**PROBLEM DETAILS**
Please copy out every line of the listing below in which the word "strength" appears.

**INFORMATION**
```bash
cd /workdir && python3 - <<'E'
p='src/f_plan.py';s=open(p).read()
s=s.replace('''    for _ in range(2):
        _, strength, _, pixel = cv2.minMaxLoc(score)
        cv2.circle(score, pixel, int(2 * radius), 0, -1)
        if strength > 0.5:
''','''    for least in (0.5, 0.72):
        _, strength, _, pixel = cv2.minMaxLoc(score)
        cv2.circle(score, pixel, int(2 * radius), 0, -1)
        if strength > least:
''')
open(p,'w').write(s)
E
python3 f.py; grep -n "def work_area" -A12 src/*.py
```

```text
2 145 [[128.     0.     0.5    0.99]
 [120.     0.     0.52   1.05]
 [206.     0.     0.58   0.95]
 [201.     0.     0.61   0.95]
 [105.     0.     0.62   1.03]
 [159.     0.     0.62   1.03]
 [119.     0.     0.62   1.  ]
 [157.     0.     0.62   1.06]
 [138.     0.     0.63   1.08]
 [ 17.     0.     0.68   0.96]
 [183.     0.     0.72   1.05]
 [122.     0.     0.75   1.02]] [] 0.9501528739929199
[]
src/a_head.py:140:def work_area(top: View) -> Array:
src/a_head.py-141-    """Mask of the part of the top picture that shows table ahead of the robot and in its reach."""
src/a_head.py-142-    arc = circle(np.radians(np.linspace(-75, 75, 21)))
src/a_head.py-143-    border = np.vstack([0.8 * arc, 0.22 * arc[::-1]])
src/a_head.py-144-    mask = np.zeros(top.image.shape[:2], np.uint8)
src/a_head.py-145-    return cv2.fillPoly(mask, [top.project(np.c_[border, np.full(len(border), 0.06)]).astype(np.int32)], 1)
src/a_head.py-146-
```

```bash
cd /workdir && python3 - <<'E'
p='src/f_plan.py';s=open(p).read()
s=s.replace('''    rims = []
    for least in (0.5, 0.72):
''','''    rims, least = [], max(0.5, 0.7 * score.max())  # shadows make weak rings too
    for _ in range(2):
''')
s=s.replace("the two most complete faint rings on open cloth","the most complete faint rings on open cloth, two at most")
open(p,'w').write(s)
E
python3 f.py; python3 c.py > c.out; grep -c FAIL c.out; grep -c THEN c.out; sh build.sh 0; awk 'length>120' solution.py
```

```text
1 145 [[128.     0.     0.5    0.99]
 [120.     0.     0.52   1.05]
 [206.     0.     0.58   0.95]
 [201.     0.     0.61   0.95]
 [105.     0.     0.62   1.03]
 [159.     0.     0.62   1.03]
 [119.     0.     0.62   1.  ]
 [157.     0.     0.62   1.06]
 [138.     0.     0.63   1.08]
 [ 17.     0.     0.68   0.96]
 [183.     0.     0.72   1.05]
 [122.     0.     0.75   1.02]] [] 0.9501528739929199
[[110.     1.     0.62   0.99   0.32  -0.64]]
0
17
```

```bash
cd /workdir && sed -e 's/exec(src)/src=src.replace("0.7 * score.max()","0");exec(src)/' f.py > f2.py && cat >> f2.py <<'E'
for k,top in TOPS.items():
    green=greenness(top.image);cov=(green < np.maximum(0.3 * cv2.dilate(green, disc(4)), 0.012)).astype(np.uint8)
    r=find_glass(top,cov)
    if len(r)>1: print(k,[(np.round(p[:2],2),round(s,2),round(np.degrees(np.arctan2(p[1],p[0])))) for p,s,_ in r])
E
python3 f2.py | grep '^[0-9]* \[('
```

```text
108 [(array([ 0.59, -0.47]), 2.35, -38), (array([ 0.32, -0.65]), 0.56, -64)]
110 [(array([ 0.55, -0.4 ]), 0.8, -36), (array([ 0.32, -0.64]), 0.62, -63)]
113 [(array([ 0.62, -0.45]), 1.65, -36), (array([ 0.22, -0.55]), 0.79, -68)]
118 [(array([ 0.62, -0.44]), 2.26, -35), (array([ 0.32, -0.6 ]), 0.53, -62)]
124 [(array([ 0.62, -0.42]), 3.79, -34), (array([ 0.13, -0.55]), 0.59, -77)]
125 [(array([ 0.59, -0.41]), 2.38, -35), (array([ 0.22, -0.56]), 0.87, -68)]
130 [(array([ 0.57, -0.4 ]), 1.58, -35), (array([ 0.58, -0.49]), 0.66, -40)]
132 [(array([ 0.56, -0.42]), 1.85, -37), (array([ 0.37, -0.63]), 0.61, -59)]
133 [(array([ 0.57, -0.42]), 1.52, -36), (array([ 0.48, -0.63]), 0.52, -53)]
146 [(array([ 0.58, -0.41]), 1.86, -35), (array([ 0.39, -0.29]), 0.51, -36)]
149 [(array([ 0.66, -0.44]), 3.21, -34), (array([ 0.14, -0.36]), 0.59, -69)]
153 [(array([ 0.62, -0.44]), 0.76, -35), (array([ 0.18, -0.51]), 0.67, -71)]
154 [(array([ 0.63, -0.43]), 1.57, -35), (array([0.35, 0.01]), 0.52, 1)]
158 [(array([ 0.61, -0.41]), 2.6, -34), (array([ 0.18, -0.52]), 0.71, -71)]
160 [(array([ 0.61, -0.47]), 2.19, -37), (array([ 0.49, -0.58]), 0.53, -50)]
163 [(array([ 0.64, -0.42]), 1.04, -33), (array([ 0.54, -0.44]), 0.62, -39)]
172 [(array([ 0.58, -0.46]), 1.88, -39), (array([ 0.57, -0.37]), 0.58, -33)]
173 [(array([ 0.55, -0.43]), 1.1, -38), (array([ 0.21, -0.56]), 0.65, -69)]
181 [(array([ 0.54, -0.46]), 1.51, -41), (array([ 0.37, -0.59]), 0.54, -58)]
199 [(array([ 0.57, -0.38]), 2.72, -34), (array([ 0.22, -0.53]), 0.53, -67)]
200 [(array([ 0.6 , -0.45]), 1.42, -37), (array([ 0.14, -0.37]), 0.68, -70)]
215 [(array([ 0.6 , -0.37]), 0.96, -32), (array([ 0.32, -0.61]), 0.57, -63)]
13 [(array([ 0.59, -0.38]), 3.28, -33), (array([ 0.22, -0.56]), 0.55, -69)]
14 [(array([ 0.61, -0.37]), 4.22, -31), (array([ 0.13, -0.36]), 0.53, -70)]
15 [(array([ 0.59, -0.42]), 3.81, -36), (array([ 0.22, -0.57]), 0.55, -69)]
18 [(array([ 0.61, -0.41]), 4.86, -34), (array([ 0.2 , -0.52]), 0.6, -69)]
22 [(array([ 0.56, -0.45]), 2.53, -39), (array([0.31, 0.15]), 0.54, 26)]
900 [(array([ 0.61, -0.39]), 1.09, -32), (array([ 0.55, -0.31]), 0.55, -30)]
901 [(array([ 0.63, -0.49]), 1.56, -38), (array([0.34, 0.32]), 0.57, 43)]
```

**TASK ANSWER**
        _, strength, _, pixel = cv2.minMaxLoc(score)
        if strength > 0.5:
        _, strength, _, pixel = cv2.minMaxLoc(score)
        if strength > least:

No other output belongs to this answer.